England being England, things work slightly differently. Martin Johnson appears keen to stay on, as do virtually all his coaches. Round and round the houses they go, wondering why they so often end up in the same old cul-de-sacs.
Rob Andrew, charged with making the all-important recommendation to the RFU’s management board, must know a dead end when he sees one.
Instead of conducting a review lasting weeks and weeks he should sit down with whoever qualifies as the most influential senior figure at Twickenham nowadays and watch the first halves of England’s World Cup games against Argentina, Georgia, Scotland and France.
Then he should stick on the tapes of Wales’s games against South Africa and Ireland. Johnson and Andrew are forever stressing that players involved in their first World Cup are a risky proposition. Why, in that case, have Sam Warburton, Rhys Priestland, Dan Lydiate, Toby Faletau, Jonathan Davies and George North grown so heroically in the past five weeks while England’s supposed new stars, the likes of Ben Youngs and Courtney Lawes, have so obviously failed to twinkle?
Were England never good enough, or did they collapse beneath a surfeit of overly prescriptive coaching? Most relevantly, how is it possible for a squad of mostly impressive individual characters not to improve the on-field reputation of English rugby one jot in New Zealand, even before dispiriting off-field events are taken into account? It cannot all be coincidental.
A lot of people will be very interested in what happens next. England, even before this World Cup, seldom looked a team capable of beating sides with a bit of bristle about them. All too often they have appeared confused and shapeless, the stone age Romeos of the modern game, unhealthily reliant for match-turning impetus on the 20-year-old Manu Tuilagi and the Northampton turbo twins, Ben Foden and Chris Ashton.
To make matters worse, they were knocked out by a team who had lost faith in their own coach’s man-management and who were comfortably beaten by Tonga last time out.

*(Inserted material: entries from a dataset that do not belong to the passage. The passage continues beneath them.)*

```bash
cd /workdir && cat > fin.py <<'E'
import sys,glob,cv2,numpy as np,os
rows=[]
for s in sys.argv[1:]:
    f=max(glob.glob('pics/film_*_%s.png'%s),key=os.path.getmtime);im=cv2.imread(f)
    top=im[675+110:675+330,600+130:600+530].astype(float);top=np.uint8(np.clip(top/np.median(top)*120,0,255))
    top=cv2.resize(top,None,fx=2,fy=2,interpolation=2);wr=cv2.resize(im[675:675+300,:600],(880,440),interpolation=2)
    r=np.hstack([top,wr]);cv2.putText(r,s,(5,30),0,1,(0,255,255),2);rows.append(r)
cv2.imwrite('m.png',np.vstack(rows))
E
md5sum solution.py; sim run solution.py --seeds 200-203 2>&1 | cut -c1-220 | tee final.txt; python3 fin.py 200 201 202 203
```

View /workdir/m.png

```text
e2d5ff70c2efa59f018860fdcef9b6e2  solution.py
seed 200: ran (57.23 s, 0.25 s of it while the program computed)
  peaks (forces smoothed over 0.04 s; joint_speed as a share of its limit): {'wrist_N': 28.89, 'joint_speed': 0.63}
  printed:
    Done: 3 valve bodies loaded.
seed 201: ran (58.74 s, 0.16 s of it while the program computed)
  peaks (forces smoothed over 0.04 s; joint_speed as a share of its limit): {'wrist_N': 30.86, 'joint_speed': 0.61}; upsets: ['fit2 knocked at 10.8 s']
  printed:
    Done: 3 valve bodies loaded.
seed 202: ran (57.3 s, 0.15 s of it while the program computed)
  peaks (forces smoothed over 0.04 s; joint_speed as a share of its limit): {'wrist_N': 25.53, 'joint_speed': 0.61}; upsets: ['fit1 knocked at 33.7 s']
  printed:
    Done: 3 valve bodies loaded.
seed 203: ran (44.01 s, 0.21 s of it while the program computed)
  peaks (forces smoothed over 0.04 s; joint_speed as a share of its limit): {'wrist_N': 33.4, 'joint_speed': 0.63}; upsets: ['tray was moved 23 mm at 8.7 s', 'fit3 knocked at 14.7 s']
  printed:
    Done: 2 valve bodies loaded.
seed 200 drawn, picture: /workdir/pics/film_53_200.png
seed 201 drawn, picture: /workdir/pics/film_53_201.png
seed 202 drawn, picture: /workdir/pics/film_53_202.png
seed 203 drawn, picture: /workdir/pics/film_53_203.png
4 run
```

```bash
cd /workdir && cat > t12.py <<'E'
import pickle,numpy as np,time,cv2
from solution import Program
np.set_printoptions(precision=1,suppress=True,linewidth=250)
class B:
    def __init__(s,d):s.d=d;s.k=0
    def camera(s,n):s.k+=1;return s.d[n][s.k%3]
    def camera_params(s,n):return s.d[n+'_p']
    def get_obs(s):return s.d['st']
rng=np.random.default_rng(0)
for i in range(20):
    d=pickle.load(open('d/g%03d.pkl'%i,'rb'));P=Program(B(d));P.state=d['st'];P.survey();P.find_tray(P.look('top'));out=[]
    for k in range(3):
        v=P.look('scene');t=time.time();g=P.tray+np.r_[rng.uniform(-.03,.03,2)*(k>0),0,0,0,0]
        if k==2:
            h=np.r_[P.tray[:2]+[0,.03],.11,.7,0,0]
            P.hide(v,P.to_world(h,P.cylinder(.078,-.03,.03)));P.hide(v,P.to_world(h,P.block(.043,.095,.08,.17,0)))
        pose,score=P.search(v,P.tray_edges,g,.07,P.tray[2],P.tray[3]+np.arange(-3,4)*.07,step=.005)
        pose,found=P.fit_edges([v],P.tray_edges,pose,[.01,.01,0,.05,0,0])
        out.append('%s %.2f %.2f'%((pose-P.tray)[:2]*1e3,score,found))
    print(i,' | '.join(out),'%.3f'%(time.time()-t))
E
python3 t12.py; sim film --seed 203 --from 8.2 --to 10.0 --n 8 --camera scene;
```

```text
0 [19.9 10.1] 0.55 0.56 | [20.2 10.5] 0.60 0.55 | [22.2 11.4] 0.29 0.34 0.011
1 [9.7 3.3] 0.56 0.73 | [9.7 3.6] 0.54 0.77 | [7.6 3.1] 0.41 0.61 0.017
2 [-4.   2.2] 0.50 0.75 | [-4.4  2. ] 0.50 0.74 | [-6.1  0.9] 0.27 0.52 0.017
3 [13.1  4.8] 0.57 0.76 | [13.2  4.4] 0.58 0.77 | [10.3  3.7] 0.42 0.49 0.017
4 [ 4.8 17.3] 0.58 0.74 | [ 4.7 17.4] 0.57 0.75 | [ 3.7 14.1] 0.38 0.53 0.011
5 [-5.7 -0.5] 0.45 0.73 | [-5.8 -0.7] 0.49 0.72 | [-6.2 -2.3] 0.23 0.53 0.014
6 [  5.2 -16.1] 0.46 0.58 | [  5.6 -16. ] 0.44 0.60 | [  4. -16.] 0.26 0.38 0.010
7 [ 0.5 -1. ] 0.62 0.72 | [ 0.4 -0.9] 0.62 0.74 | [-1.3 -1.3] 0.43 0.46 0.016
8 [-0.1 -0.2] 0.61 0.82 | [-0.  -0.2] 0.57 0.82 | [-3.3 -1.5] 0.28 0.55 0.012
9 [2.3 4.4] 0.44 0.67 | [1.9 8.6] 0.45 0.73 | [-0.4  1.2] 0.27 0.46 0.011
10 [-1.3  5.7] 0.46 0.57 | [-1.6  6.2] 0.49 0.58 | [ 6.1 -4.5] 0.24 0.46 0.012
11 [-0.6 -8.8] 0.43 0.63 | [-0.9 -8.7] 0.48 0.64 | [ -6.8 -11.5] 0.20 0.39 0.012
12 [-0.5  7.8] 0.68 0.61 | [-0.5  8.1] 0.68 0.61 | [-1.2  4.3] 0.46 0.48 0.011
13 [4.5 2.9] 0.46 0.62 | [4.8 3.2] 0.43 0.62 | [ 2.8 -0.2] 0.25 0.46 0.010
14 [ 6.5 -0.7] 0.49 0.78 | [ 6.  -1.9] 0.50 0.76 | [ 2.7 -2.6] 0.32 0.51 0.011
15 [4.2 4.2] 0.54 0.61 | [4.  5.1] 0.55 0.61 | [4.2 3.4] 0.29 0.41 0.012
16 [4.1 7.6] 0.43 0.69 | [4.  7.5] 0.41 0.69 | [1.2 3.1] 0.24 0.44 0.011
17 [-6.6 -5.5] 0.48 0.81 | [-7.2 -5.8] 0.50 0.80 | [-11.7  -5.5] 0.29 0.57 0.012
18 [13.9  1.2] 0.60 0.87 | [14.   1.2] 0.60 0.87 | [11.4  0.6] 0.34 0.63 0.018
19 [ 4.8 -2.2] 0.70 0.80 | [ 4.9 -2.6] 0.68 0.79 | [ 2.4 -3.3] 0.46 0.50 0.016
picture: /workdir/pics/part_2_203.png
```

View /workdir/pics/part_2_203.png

When Johnson highlighted England’s below-par work at restarts and France’s superior tactical kicking as the main differences between the sides, he was mostly kidding himself. In Imanol Harinordoquy, Dimitri Yachvili, William Servat and Thierry Dusautoir, France had inspiring figures who hungrily seized the moment, rather than forming an orderly queue to do so.
Trailing 16-0 at half-time to tries from Vincent Clerc and Maxime Medard, England showed sufficient spirit to win the second-half 12-3 but the retaliatory strikes from Ben Foden and Mark Cueto merely underlined the chronic lack of execution which preceded them in a 19-12 defeat.
Is it the coaches’ fault if a scrum-half cannot find either one of his two outhalves as both of them line up for a drop-goal attempt? What can they do if Jonny Wilkinson, with all his vast experience, kicks a crucial restart out on the full and throws passes into touch?
If Johnson’s side have consistently lacked one quality it is composure. Whoever replaces the departing class of 2011 – Wilkinson, Lewis Moody, Mike Tindall, Cueto, Nick Easter, Lee Mears, Tom Palmer, Simon Shaw, Steve Thompson, Louis Deacon, Shontayne Hape and Andrew Sheridan have surely played their final World Cup games – a cool head has to be among the prerequisites.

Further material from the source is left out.